2/3 cup toovar dal or yellow split peas
6 1/2 cups water
2 cups peeled pumpkin
2 tablespoons minced fresh ginger
3 tablespoons fresh lemon juice
2 bay leaves
1 teaspoon turmeric
2 onions
1 teaspoon red chili flakes
1 teaspoon cumin seeds
1/4 teaspoon fenugreek seeds (not as necessary if you don't have)
1 teaspoon black mustard seeds
1 tablespoon jaggery or maple syrup
1/4 teaspoon asafetida powder
12 curry leaves, minced
minced cilantro
Rinse toovar dal by swishing it around in water in the pan and draining off water about three times before you add ~6 cups and bring it to a boil on your stove. Add pumpkin, ginger, lemon juice, bay leaves, turmeric, some oil and some salt, and boil it covered until the toovar dal is soft and the pumpkin get mushy, about 45 minutes.
Coarsely mince your onions. Heat some peanut or canola or coconut oil (or ghee is yummy too) in a skillet, and put in mustard seeds, cumin seeds, and red chili flakes. Stir a little bit until mustard seeds turn grey and start to spit around like Mexican jumping beans and cumin seeds get brown. Throw in asafetida and curry leaves, then onions. Saute until onions are caramelized.
When soup is done, turn off heat, pick out bay leaves, and whisk until smooth and creamy. Stir in the onion mixture and some salt. A little garam masala can be good too as a little finisher, which I think I do. I like this soup to have a real pureed texture, so I put it in my food processor. Add minced cilantro.

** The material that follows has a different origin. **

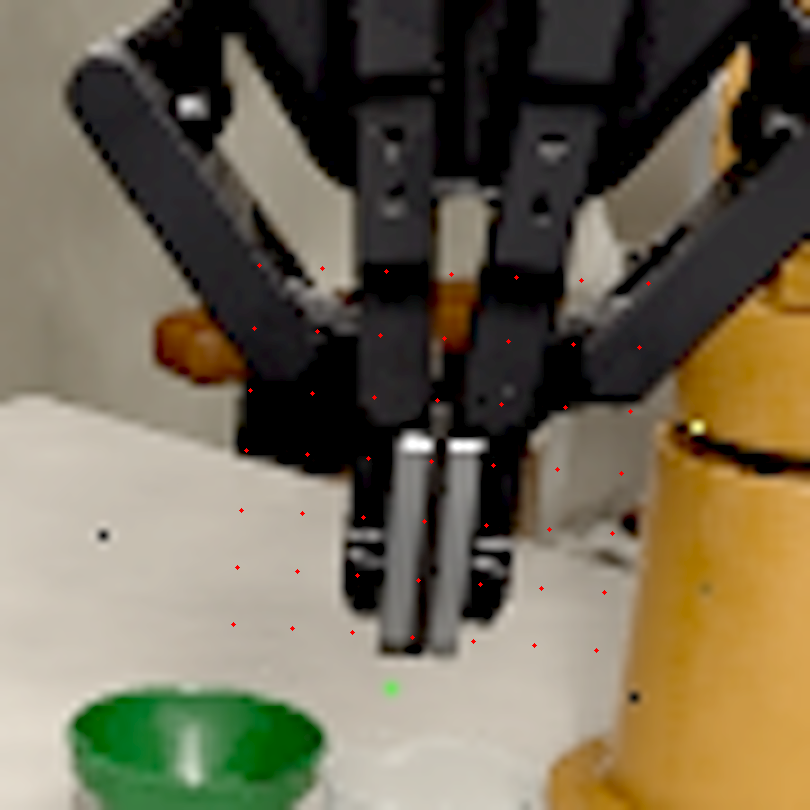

To make the avocado tahini puree: Halve avo and put it in the food processor with two tablespoons tahini, some lemon juice, salt, pepper, and one raw garlic clove. Add a little bit of water, and blend until it is smooth and creamy. Add the water very slowly bit by bit so it is not too thin. It's best to have a sour cream consistency. Put a dollop of this on your soup, garnish with some pumpkin seeds, and WALLAH!
Wednesday, March 26, 2008
Roman Kale
Tonight I was going to cook a grand meal, but decided I was more in the mood for just a pile of greens. I bought some fun, spiky purple kale at the co-op today along with a block of parmesean cheese because I'm going to make some fennel pancakes.... that's right, stay tuned for some fennel pancakes...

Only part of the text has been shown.